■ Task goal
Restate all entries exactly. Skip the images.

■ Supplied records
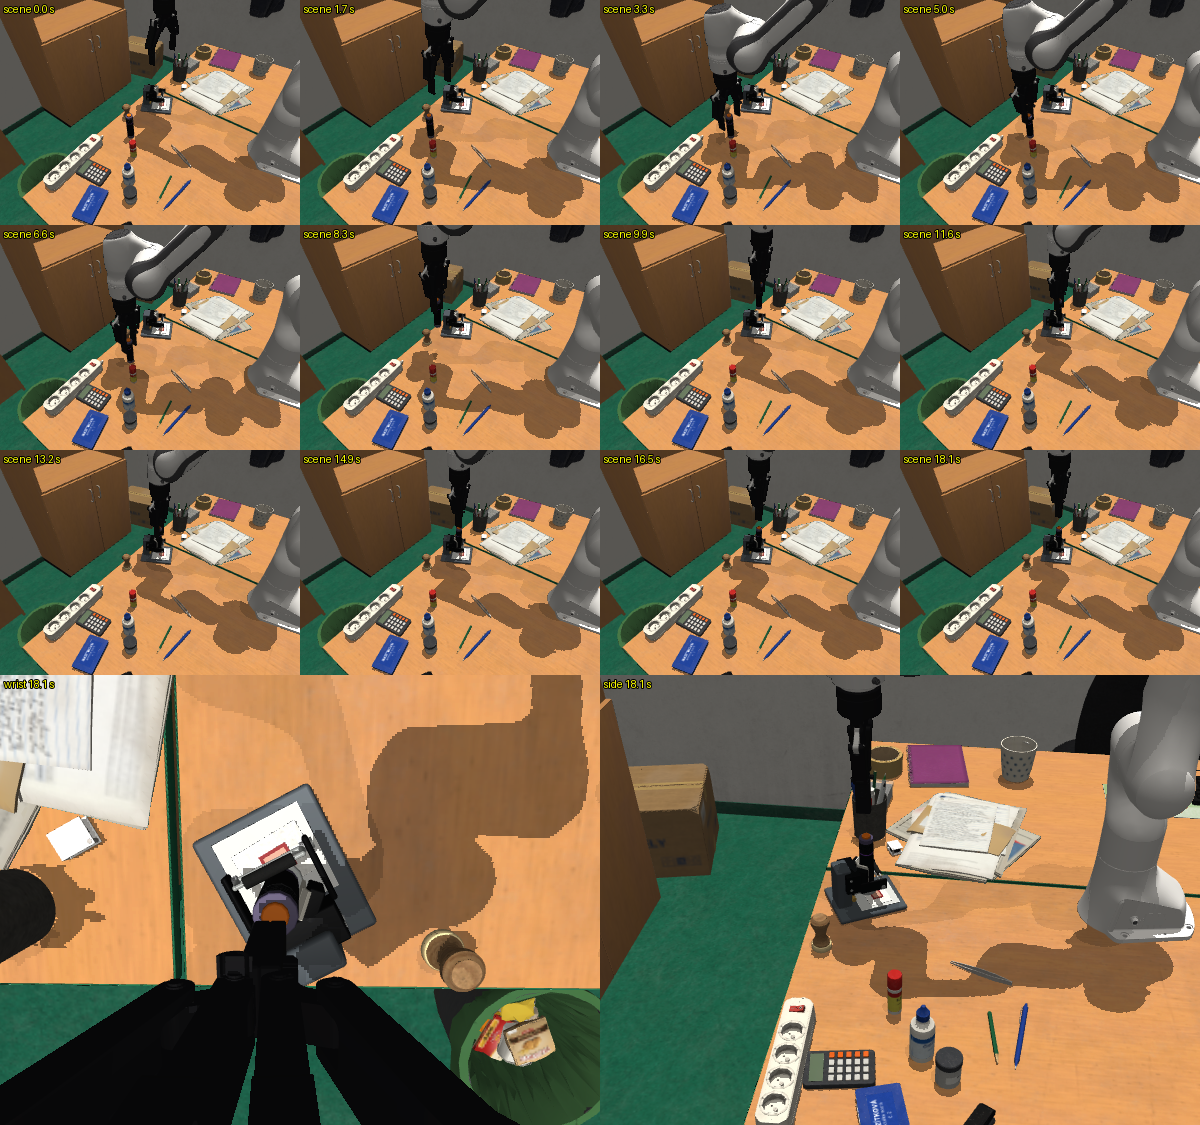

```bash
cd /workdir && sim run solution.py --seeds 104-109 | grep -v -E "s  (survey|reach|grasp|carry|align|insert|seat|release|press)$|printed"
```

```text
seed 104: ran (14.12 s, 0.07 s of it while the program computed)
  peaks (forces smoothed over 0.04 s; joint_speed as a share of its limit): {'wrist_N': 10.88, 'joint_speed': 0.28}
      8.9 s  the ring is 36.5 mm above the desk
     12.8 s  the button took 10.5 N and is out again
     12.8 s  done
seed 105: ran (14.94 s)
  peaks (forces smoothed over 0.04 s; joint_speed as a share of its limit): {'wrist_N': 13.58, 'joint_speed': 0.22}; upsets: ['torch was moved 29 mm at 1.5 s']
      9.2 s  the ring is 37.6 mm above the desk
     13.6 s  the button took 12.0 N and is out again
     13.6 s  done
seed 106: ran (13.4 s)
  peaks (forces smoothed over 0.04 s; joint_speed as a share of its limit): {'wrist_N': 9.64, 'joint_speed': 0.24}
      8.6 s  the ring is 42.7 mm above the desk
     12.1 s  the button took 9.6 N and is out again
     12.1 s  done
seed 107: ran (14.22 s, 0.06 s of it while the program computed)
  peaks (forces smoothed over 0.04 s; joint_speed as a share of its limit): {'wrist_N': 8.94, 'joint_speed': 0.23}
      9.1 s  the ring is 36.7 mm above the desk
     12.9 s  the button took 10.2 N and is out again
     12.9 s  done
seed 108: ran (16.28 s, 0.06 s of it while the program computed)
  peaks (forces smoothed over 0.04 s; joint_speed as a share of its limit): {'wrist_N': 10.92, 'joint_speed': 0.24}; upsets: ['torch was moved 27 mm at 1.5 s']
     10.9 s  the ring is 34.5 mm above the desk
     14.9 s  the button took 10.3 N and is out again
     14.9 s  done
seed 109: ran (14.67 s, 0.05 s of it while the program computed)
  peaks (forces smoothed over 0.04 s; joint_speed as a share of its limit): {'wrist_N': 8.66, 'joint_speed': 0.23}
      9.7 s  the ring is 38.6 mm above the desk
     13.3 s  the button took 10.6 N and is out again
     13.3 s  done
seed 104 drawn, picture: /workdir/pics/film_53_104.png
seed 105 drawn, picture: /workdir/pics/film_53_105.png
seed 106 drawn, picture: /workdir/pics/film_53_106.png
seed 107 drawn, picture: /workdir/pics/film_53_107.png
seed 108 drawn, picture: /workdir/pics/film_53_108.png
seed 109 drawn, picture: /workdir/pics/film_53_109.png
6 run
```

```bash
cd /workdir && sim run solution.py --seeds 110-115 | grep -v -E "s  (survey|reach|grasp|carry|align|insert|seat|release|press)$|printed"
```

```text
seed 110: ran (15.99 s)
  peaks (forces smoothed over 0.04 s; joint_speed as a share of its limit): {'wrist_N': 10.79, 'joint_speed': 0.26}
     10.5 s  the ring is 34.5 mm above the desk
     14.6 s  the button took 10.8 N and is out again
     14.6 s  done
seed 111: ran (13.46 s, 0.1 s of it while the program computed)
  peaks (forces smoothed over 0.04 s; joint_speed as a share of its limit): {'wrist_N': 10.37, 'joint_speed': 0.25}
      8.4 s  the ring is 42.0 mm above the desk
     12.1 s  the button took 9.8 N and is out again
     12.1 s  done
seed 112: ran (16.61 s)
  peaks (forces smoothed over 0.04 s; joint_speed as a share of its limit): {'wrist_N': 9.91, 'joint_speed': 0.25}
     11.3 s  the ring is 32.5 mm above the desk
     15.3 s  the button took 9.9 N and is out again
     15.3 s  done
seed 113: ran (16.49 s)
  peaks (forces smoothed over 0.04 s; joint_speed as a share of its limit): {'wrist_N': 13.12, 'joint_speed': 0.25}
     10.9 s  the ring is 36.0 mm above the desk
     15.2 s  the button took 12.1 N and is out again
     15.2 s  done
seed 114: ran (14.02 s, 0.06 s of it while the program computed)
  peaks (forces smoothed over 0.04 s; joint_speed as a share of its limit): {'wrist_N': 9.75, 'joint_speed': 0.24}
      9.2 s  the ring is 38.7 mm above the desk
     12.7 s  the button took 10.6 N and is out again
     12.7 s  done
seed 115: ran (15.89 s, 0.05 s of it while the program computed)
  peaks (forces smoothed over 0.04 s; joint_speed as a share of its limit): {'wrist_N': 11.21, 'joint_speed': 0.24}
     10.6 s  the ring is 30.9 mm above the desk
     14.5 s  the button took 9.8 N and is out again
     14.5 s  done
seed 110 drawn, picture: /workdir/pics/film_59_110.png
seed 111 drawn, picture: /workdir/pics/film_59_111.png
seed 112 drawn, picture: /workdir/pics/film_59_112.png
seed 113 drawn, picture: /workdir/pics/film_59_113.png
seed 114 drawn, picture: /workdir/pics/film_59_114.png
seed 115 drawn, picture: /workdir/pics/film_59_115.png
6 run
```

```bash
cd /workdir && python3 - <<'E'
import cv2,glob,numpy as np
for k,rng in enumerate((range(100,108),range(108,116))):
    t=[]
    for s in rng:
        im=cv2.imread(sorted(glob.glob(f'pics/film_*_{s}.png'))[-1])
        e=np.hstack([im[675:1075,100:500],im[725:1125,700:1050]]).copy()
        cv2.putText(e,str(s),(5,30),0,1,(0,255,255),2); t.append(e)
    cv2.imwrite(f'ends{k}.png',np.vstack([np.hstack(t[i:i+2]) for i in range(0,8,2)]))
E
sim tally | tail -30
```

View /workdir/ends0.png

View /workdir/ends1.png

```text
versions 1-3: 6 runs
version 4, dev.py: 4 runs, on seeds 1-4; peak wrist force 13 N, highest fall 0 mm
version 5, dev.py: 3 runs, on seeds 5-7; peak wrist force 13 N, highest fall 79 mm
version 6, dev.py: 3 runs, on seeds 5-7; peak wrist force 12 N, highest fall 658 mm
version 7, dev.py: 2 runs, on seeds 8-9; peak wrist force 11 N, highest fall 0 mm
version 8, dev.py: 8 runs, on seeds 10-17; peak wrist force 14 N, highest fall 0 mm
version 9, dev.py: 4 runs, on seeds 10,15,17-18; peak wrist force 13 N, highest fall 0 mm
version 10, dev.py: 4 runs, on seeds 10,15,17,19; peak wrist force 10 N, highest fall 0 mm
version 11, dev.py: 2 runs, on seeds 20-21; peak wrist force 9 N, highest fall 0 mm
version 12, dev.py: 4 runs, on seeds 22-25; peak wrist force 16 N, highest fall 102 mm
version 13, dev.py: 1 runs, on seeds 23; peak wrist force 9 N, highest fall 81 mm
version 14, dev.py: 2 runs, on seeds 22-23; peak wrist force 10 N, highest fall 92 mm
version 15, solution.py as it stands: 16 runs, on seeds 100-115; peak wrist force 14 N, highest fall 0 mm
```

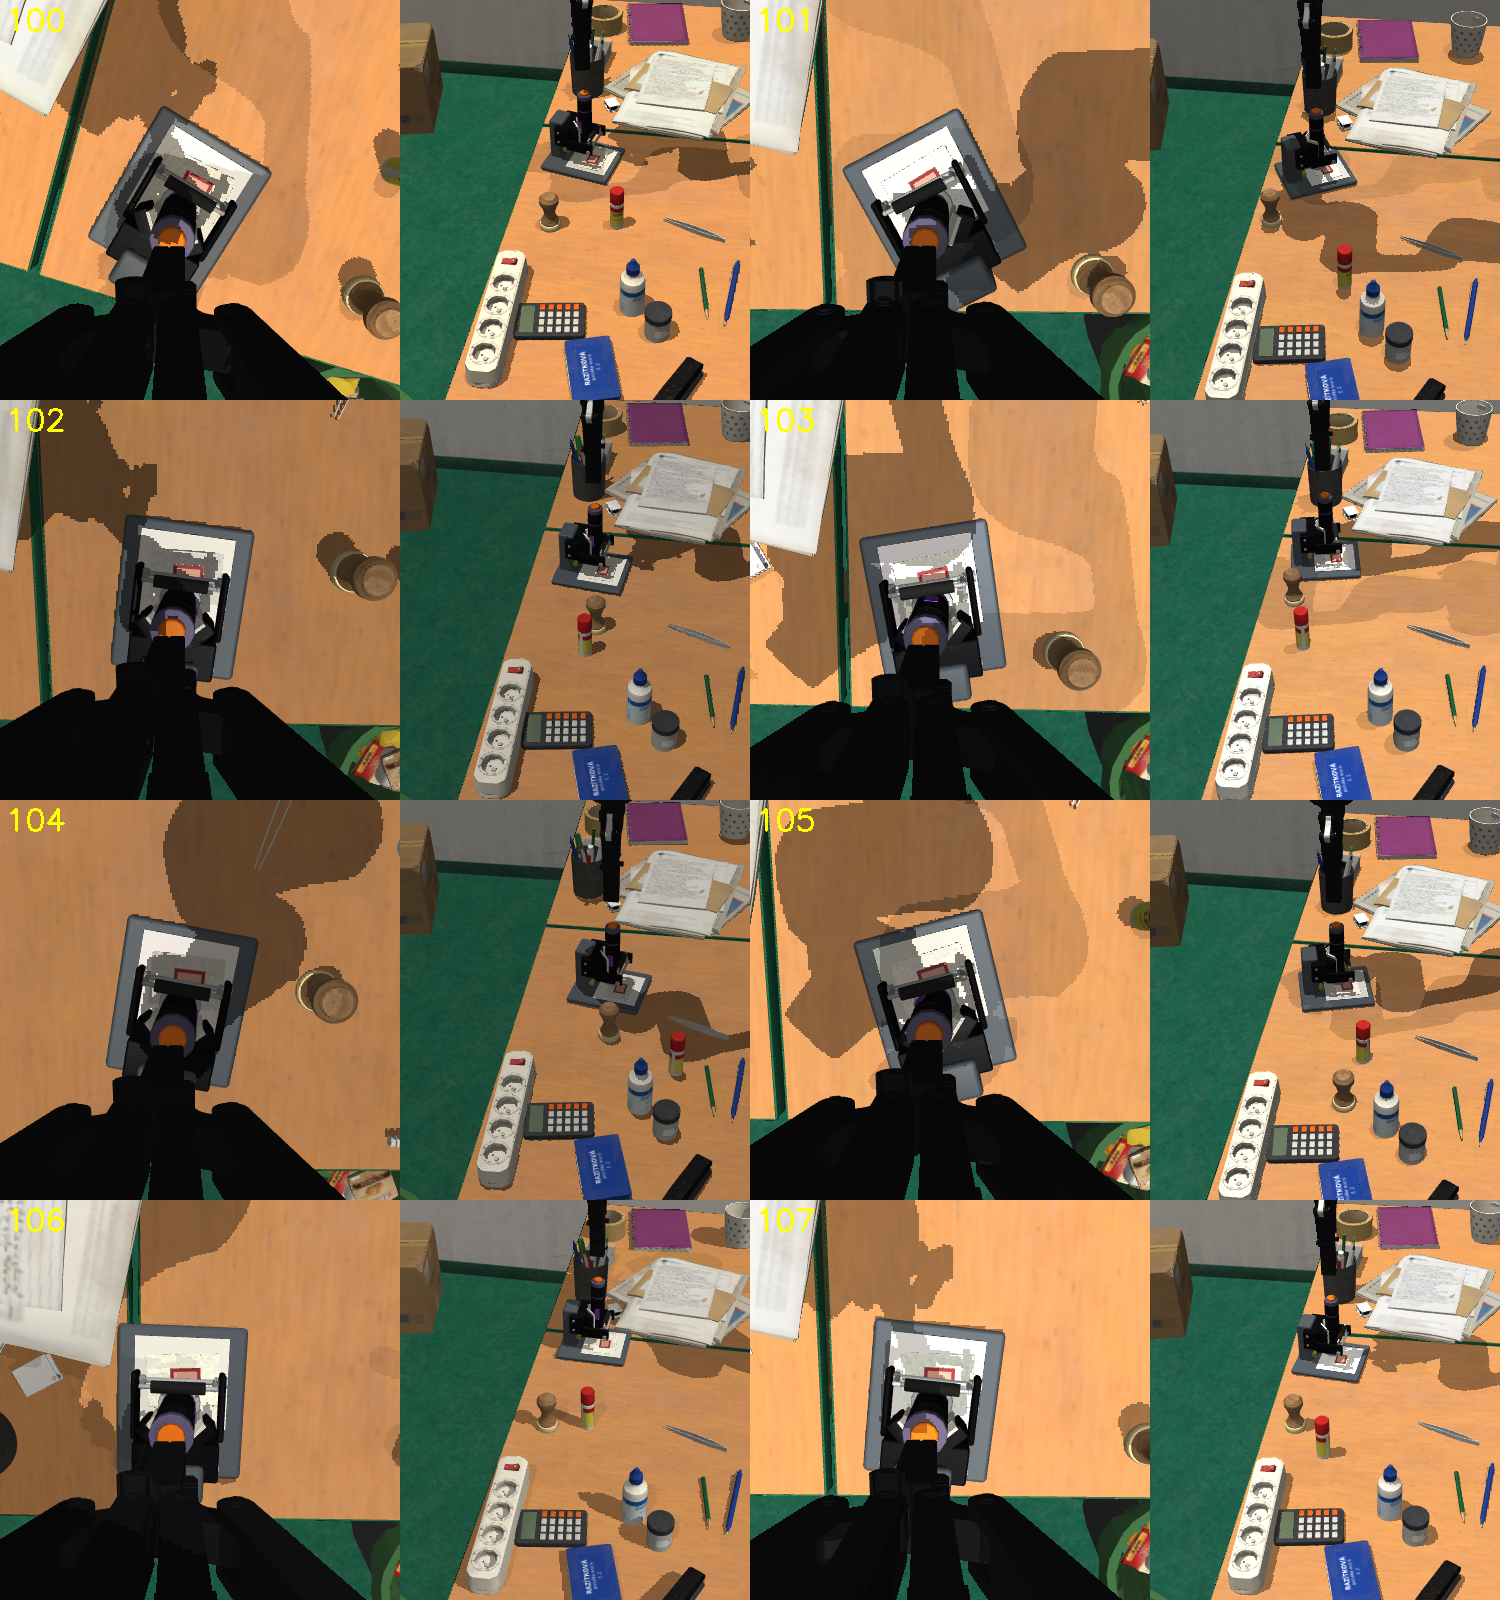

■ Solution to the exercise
```bash
cd /workdir && sim run solution.py --seeds 104-109 | grep -v -E "s  (survey|reach|grasp|carry|align|insert|seat|release|press)$|printed"
```

```text
seed 104: ran (14.12 s, 0.07 s of it while the program computed)
  peaks (forces smoothed over 0.04 s; joint_speed as a share of its limit): {'wrist_N': 10.88, 'joint_speed': 0.28}
      8.9 s  the ring is 36.5 mm above the desk
     12.8 s  the button took 10.5 N and is out again
     12.8 s  done
seed 105: ran (14.94 s)
  peaks (forces smoothed over 0.04 s; joint_speed as a share of its limit): {'wrist_N': 13.58, 'joint_speed': 0.22}; upsets: ['torch was moved 29 mm at 1.5 s']
      9.2 s  the ring is 37.6 mm above the desk
     13.6 s  the button took 12.0 N and is out again
     13.6 s  done
seed 106: ran (13.4 s)
  peaks (forces smoothed over 0.04 s; joint_speed as a share of its limit): {'wrist_N': 9.64, 'joint_speed': 0.24}
      8.6 s  the ring is 42.7 mm above the desk
     12.1 s  the button took 9.6 N and is out again
     12.1 s  done
seed 107: ran (14.22 s, 0.06 s of it while the program computed)
  peaks (forces smoothed over 0.04 s; joint_speed as a share of its limit): {'wrist_N': 8.94, 'joint_speed': 0.23}
      9.1 s  the ring is 36.7 mm above the desk
     12.9 s  the button took 10.2 N and is out again
     12.9 s  done
seed 108: ran (16.28 s, 0.06 s of it while the program computed)
  peaks (forces smoothed over 0.04 s; joint_speed as a share of its limit): {'wrist_N': 10.92, 'joint_speed': 0.24}; upsets: ['torch was moved 27 mm at 1.5 s']
     10.9 s  the ring is 34.5 mm above the desk
     14.9 s  the button took 10.3 N and is out again
     14.9 s  done
seed 109: ran (14.67 s, 0.05 s of it while the program computed)
  peaks (forces smoothed over 0.04 s; joint_speed as a share of its limit): {'wrist_N': 8.66, 'joint_speed': 0.23}
      9.7 s  the ring is 38.6 mm above the desk
     13.3 s  the button took 10.6 N and is out again
     13.3 s  done
seed 104 drawn, picture: /workdir/pics/film_53_104.png
seed 105 drawn, picture: /workdir/pics/film_53_105.png
seed 106 drawn, picture: /workdir/pics/film_53_106.png
seed 107 drawn, picture: /workdir/pics/film_53_107.png
seed 108 drawn, picture: /workdir/pics/film_53_108.png
seed 109 drawn, picture: /workdir/pics/film_53_109.png
6 run
```

```bash
cd /workdir && sim run solution.py --seeds 110-115 | grep -v -E "s  (survey|reach|grasp|carry|align|insert|seat|release|press)$|printed"
```

```text
seed 110: ran (15.99 s)
  peaks (forces smoothed over 0.04 s; joint_speed as a share of its limit): {'wrist_N': 10.79, 'joint_speed': 0.26}
     10.5 s  the ring is 34.5 mm above the desk
     14.6 s  the button took 10.8 N and is out again
     14.6 s  done
seed 111: ran (13.46 s, 0.1 s of it while the program computed)
  peaks (forces smoothed over 0.04 s; joint_speed as a share of its limit): {'wrist_N': 10.37, 'joint_speed': 0.25}
      8.4 s  the ring is 42.0 mm above the desk
     12.1 s  the button took 9.8 N and is out again
     12.1 s  done
seed 112: ran (16.61 s)
  peaks (forces smoothed over 0.04 s; joint_speed as a share of its limit): {'wrist_N': 9.91, 'joint_speed': 0.25}
     11.3 s  the ring is 32.5 mm above the desk
     15.3 s  the button took 9.9 N and is out again
     15.3 s  done
seed 113: ran (16.49 s)
  peaks (forces smoothed over 0.04 s; joint_speed as a share of its limit): {'wrist_N': 13.12, 'joint_speed': 0.25}
     10.9 s  the ring is 36.0 mm above the desk
     15.2 s  the button took 12.1 N and is out again
     15.2 s  done
seed 114: ran (14.02 s, 0.06 s of it while the program computed)
  peaks (forces smoothed over 0.04 s; joint_speed as a share of its limit): {'wrist_N': 9.75, 'joint_speed': 0.24}
      9.2 s  the ring is 38.7 mm above the desk
     12.7 s  the button took 10.6 N and is out again
     12.7 s  done
seed 115: ran (15.89 s, 0.05 s of it while the program computed)
  peaks (forces smoothed over 0.04 s; joint_speed as a share of its limit): {'wrist_N': 11.21, 'joint_speed': 0.24}
     10.6 s  the ring is 30.9 mm above the desk
     14.5 s  the button took 9.8 N and is out again
     14.5 s  done
seed 110 drawn, picture: /workdir/pics/film_59_110.png
seed 111 drawn, picture: /workdir/pics/film_59_111.png
seed 112 drawn, picture: /workdir/pics/film_59_112.png
seed 113 drawn, picture: /workdir/pics/film_59_113.png
seed 114 drawn, picture: /workdir/pics/film_59_114.png
seed 115 drawn, picture: /workdir/pics/film_59_115.png
6 run
```

```bash
cd /workdir && python3 - <<'E'
import cv2,glob,numpy as np
for k,rng in enumerate((range(100,108),range(108,116))):
    t=[]
    for s in rng:
        im=cv2.imread(sorted(glob.glob(f'pics/film_*_{s}.png'))[-1])
        e=np.hstack([im[675:1075,100:500],im[725:1125,700:1050]]).copy()
        cv2.putText(e,str(s),(5,30),0,1,(0,255,255),2); t.append(e)
    cv2.imwrite(f'ends{k}.png',np.vstack([np.hstack(t[i:i+2]) for i in range(0,8,2)]))
E
sim tally | tail -30
```

View /workdir/ends0.png

View /workdir/ends1.png

```text
versions 1-3: 6 runs
version 4, dev.py: 4 runs, on seeds 1-4; peak wrist force 13 N, highest fall 0 mm
version 5, dev.py: 3 runs, on seeds 5-7; peak wrist force 13 N, highest fall 79 mm
version 6, dev.py: 3 runs, on seeds 5-7; peak wrist force 12 N, highest fall 658 mm
version 7, dev.py: 2 runs, on seeds 8-9; peak wrist force 11 N, highest fall 0 mm
version 8, dev.py: 8 runs, on seeds 10-17; peak wrist force 14 N, highest fall 0 mm
version 9, dev.py: 4 runs, on seeds 10,15,17-18; peak wrist force 13 N, highest fall 0 mm
version 10, dev.py: 4 runs, on seeds 10,15,17,19; peak wrist force 10 N, highest fall 0 mm
version 11, dev.py: 2 runs, on seeds 20-21; peak wrist force 9 N, highest fall 0 mm
version 12, dev.py: 4 runs, on seeds 22-25; peak wrist force 16 N, highest fall 102 mm
version 13, dev.py: 1 runs, on seeds 23; peak wrist force 9 N, highest fall 81 mm
version 14, dev.py: 2 runs, on seeds 22-23; peak wrist force 10 N, highest fall 92 mm
version 15, solution.py as it stands: 16 runs, on seeds 100-115; peak wrist force 14 N, highest fall 0 mm
```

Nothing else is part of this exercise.